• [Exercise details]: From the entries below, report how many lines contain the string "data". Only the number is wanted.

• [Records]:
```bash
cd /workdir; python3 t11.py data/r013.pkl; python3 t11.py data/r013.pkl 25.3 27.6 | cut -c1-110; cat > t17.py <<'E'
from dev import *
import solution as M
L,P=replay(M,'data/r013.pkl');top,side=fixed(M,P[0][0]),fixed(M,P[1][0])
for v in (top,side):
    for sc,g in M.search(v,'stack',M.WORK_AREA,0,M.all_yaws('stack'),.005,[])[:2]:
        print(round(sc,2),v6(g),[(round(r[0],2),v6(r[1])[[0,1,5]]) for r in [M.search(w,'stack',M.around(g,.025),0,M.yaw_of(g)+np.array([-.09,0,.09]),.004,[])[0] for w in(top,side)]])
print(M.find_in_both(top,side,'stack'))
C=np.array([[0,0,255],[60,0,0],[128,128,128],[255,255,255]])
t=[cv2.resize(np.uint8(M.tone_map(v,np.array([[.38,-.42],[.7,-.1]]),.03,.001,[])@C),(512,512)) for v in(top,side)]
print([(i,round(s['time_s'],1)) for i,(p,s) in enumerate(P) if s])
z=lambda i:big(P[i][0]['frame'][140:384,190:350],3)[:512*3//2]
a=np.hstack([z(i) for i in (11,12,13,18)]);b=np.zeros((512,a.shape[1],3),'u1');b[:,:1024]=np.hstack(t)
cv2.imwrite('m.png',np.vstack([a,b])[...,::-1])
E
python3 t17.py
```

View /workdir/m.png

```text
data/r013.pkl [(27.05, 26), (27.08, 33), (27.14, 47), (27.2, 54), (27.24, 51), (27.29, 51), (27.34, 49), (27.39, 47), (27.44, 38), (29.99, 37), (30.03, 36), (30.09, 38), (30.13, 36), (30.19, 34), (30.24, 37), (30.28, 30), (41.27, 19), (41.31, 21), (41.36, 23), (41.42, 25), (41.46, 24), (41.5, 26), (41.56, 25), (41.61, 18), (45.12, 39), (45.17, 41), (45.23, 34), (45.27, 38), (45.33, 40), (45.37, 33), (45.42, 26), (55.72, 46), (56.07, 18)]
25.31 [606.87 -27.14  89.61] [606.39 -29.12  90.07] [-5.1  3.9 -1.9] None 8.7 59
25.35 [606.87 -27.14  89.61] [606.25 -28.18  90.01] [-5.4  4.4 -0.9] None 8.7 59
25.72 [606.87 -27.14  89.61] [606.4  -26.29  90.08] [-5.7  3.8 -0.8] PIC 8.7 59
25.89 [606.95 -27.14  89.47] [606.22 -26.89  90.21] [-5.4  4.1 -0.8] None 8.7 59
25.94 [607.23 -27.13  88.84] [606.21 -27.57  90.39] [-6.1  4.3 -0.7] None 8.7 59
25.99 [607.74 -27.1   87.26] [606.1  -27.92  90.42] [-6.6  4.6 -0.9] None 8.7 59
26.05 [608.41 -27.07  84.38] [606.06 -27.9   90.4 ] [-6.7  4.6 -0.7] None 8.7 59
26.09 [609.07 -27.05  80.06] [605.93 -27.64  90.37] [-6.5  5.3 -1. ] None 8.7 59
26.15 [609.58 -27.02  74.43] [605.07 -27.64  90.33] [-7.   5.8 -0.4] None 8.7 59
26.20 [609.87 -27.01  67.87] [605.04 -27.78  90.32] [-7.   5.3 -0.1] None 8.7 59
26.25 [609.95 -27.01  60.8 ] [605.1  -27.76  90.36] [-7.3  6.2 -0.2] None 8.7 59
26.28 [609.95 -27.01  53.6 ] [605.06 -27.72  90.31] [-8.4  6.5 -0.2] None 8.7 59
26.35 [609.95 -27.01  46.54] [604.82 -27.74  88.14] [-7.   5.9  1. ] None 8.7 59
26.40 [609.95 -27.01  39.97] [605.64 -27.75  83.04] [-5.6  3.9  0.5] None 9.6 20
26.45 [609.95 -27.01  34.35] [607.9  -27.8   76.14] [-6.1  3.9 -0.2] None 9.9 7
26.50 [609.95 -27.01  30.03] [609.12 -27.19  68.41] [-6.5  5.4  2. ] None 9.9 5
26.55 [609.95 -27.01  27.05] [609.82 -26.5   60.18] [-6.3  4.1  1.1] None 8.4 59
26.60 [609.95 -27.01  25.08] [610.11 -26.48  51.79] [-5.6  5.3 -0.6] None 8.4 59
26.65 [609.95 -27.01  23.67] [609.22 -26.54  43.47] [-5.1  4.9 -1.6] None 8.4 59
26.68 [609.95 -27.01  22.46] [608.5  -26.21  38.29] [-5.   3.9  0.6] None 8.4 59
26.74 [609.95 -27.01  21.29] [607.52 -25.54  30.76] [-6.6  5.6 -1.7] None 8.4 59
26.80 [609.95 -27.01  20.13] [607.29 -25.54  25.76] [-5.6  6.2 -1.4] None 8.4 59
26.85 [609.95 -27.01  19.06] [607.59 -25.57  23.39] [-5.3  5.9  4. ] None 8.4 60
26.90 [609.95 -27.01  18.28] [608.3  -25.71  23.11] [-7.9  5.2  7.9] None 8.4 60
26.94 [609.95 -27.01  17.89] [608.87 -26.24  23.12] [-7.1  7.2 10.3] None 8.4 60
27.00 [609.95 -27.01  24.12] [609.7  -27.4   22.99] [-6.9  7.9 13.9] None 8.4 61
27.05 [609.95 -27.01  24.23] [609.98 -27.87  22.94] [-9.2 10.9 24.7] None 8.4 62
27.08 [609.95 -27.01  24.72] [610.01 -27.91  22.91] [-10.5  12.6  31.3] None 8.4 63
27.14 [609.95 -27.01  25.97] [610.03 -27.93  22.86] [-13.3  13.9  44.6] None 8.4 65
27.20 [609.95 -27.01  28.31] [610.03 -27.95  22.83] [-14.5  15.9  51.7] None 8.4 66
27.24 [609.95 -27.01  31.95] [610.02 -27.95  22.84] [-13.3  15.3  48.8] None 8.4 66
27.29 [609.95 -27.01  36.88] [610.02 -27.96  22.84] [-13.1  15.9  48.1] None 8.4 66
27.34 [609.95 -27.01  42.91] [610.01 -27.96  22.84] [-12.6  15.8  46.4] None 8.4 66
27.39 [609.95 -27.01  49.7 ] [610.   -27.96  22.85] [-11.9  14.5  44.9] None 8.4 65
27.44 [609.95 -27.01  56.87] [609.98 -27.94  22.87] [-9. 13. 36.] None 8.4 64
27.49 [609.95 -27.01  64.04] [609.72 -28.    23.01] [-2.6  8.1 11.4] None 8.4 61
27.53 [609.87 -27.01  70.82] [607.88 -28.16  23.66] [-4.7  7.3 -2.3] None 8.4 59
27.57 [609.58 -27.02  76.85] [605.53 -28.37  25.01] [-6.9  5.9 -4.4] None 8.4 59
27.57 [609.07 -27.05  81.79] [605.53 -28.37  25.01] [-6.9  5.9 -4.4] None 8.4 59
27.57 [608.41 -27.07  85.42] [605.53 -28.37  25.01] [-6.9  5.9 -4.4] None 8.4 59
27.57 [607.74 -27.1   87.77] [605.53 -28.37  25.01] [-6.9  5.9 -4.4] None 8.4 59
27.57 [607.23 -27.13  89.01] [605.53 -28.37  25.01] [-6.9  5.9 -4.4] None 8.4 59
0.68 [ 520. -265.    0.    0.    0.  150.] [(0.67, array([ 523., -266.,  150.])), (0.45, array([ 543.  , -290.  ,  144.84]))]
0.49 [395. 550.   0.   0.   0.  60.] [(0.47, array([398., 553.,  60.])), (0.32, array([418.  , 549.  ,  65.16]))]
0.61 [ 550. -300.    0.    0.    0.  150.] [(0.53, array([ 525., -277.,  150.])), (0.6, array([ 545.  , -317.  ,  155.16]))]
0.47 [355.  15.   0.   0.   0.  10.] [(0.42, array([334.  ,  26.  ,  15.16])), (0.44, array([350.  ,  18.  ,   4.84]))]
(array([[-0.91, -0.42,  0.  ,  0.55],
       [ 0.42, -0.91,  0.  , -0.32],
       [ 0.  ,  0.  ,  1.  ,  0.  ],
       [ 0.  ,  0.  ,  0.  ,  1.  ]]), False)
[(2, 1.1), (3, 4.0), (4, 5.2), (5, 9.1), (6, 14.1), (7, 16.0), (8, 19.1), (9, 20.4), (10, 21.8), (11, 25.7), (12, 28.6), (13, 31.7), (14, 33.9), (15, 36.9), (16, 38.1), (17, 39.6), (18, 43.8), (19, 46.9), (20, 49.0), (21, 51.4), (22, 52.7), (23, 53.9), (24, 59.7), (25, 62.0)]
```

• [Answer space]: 3